Даже обыкновенных отношений артистки с поклонницей у нас с Варзер не получилось — из-за меня. Я не только тогда, но долго после не умела разговаривать, вести беседу с людьми, которые не брали на себя инициативу в разговоре, и когда я говорила, я, подделываясь под банальность собеседников, произносила уж совсем скучнейшие банальности. К тому же при Варзер я совсем лишалась дара речи, я заранее придумывала, что ей скажу, и все равно ничего путного не вылезало из моего рта. Пруст считает, что любящий человек скучен для любимого, но нелюбящего, потому что любимый видит в любящем только себя, свое отражение. «Изумруд мой бриллиантовый» лесковской Грушеньки.

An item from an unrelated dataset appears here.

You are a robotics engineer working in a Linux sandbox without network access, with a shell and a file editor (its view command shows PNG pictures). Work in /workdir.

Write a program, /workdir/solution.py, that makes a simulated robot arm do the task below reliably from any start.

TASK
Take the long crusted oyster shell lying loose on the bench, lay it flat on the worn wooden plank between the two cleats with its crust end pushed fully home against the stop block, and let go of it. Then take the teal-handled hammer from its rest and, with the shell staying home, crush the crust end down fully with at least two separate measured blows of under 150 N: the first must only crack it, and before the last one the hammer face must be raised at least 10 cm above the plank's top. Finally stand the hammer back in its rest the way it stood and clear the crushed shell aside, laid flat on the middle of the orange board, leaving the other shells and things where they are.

Если бы Варзер продолжала быть со мной ласковой, у меня не образовался бы постоянный фон страдания от отвергнутости, но Варзер опять приняла холодный тон, от которого мое существо съеживалось. Она никогда больше не говорила со мной ласково, и я думала, что ей неприятно, что я иду рядом с ней.


Почти все, с кем мне тогда приходилось иметь дело, обманывали, были грубы или холодны (а холодность я воспринимала как неприязнь). Было так мало случаев, когда кто-то отнесся ко мне по-человечески.

Я вздумала поступить в ГИТИС на театроведческое отделение, и когда пошла туда узнавать об условиях приема, я ждала, что уж там-то, куда идут девочки поступать на актерское отделение, меня будут третировать, как собаку. И вовсе нет: женщина в приемной комиссии с удивившей меня симпатией, как будто я никого не хуже, сказала мне, что надо представить отзыв о советской пьесе (отчего я не поступила в ГИТИС: о «Днях Турбиных» я не вспомнила, потому что они не казались мне советской пьесой, а больше ничего я не видела).

Позже, когда я училась на третьем курсе (после отмены карточек), в столовой недалеко от Библиотеки иностранной литературы, в переулке около Кропоткинской улицы, во дворе, я заказала одно второе, без первого. Обычно приходилось ждать, пока первое будет принесено и съедено (официанткам неудобно брать одновременно «супа» и вторые блюда), но, удивительное дело, подавальщица принесла мое второе вместе с тарелками супа и вопрошала: «У кого нет первого?» Я была просто тронута таким вниманием.

Вот что запомнилось.


Мои разговоры с Варзер были замечательно бессодержательны и бесцветны. Я деревенела, подходя к ней, мне хотелось убежать от ожидания боли и разочарования. Я не знала, что сказать, кроме: «Вы будете играть в «Пиквикском клубе»? А в «Анне Карениной»?» — «Да». «Нет». Варзер от себя ничего не говорила, могла идти молча. Кроме этого, «здравствуйте» и «до свидания». Но я старалась запомнить слово в слово эти диалоги. Я повторяла их девочкам, и Нонка посоветовала записывать их. Я начала с диалогов, к диалогам прибавилось выражение моих чувств — получился дневник. Но он предназначался для чтения посторонними — я давала читать его девочкам, чтобы они восхищались моими бурными чувствами. Но бурные чувства нашли себе и другой выход. Я догадалась или узнала, что никакой подруги — любовницы Лемешева у Нонки нет. Это вранье привело меня в ярость. Когда Нонка пришла ко мне, я закричала, что она все выдумала. Она никакого раскаяния не выразила, даже смущения было мало, и назвала меня ненормальной. Я приподняла стул, вроде чтобы ее ударить, двинула стулом в ее сторону, но не ударила (ведь я действовала сознательно). Она ушла, оскорбленная, мы долго не виделись, потом помирились — Нонка сделала первый шаг.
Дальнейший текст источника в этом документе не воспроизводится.